Last week’s Easter ham is a bunch of cold leftovers

covered with saran wrap in the fridge this week.

Last week we heard the quintessential Good News – Christ is risen.

This week we hear . . . doubt.

 

A lot can change in a week.

 

Last week we were there, at the empty tomb, days after the crucifixion.

Last week we saw with our own eyes an empty tomb.

We were confident last week, because we saw the evidence –

the tomb was empty and our risen Lord appeared to us!

Last week was filled with the witness of the resurrection,

the certainty that comes with seeing evidence.

 


But this week is different. This week we’re Thomas.

We haven’t seen the empty tomb nor the resurrected Jesus.

Although others might speak with confidence

about the very real flesh and blood resurrection of Jesus,

we haven’t seen it and we just can’t come to believe it.

 

It’s like, over the past week, we moved ahead years after the resurrection.

I can imagine that the saints of the early Christian Church

identified with Thomas and with this story.

If Jesus died, rose from the dead and ascended into heaved around the year 30 or so,

 By about the year 60 or 70, those members of the earliest church

who knew or saw Jesus during his ministry or after his resurrection,

were dying.

The eyewitnesses, the story bearers, those who saw Jesus with their own eyes,

 Were passing away from the Christian community.

The church was losing its first-hand storytellers.

 

My grandfather liked to tell stories – and he had stories to tell.

Born in 1907, he sold newspapers on

St. Louis street

corners as a kid,

 Ran away from an abusive father,

and bootlegged beer as a teenager during the Prohibition.

He served in the Marines between the world wars,

 And swore that he could compliment a woman in five different languages.

He fought in an undeclared war in

Nicaragua

,

And spent years stationed in pre-communist

Cuba

.

 He even served a tour of duty in pre-communist

China

 (a buddy of his stole his piece of the

Great Wall of China

).

 He met the gangster Al Capone (I’m not sure how),

 And was discharged from the service after hurting his back.

And there are many, many other stories that he told.

Some of which are now lost.

Besides loosing my grandfather,

 Who packed my lunch during my elementary school years,

 His death also represented the loss of his stories.

Funny, tragic, fascinating, off-color – these stories are lost. Gone.

Sure, I remember some of his stories,

 But many I don’t remember, and many more he never told.

And they are lost. 

I miss my grandfather. But I also miss his stories.

 

How much more traumatic it must have been for the early Christian community.

They were loosing the men and women who saw Jesus,

 those who told eyewitness stories about him, his preaching, his miracles.

My grandfather’s stories, as interesting as they were,

 Were not the stuff of religion, piety or faith.


But for the early Christians,

 These eyewitness stories were the reason the church was created.

 These stories became the New Testament.

And now, these sources of divine stories,

These Jesus storytellers, were dying.

 

And so, the church was increasingly becoming a place of 2nd generation Christians,

 A community of Jesus-followers who never saw or knew Jesus in the flesh,

 But who only heard about him from others.

Like Thomas, this early church hadn’t seen the risen Jesus.

Like Thomas, they had every reason to doubt.

Like Thomas, they didn’t have the luxury

of seeing, knowing or witnessing the resurrected Jesus.

Like Thomas, this 2nd generation of Christians

couldn’t depend on sight or evidence or proof as a support mechanism for belief.

Seeing was no longer a footpath to faith.

 

But that’s not a bad thing. 

Nothing we see, nothing we can prove, no evidence can bring us to faith.

As Jesus says in Mark chapter 4, “let those who have ears, listen!”

And as St.
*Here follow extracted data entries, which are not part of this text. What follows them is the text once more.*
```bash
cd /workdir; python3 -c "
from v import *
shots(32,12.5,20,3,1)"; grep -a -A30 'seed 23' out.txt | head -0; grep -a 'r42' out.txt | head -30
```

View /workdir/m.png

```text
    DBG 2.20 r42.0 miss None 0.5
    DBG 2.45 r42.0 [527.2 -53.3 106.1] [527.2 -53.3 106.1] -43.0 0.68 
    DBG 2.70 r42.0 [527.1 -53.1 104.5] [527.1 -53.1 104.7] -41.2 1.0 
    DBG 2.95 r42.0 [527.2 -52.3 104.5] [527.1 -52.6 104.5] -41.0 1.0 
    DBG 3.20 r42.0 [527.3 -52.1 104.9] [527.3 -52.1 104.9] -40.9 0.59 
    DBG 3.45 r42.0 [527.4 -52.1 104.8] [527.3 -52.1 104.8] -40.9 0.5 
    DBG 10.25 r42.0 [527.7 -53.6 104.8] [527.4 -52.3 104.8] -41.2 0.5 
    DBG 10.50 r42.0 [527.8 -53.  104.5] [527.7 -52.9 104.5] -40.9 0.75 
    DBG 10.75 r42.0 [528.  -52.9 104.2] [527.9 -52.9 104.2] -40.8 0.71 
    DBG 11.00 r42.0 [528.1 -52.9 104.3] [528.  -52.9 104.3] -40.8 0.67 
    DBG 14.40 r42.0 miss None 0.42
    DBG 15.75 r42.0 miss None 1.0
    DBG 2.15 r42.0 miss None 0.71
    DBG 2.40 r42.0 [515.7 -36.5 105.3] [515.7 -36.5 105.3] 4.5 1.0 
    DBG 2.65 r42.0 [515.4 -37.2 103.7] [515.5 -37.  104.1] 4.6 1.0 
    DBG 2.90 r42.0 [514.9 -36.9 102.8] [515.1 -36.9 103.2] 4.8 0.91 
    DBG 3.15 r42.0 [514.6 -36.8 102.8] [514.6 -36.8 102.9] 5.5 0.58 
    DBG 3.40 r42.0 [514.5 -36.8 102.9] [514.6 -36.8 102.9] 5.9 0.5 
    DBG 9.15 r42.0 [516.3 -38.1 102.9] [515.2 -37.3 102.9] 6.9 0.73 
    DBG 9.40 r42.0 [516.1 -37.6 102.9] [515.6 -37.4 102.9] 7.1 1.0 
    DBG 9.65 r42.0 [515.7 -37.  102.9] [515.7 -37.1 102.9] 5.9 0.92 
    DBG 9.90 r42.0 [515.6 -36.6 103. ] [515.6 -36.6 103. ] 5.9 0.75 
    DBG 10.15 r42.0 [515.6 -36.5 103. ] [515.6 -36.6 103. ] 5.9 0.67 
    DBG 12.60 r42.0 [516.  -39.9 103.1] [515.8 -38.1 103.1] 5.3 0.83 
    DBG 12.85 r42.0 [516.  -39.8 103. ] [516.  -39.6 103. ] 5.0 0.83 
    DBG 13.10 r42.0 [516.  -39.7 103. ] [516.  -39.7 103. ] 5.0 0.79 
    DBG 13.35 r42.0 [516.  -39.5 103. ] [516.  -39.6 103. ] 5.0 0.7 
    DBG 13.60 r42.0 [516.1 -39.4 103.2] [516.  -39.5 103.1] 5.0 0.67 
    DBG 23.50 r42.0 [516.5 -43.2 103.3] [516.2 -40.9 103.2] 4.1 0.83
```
Paul comments in his letter to the Romans,

 “faith comes from what is heard.”

 

What did you hear growing up? What did you hear in church?

What were the stories – from the pulpit, yes,

but also in Sunday School class, youth group and in fellowship hall -

What did you hear? What were the stories? 

What were the words that nurtured your faith?

 

Martin Luther, in his explanation of the third article of the Apostle’s Creed,

 Says that we cannot come to faith alone.

No, we can only come to faith by the power of the Holy Spirit

working through the church.

Yes, faith is not an individual thing -

 It is not arrived at on our own.

Faith is something that comes to us in our Christian community,

 By the Holy Spirit through the words of the faithful.

Yes, some of those words come to us “officially”

from the pulpit, at the altar or at the font.

And other words come to us in Sunday School and confirmation classrooms.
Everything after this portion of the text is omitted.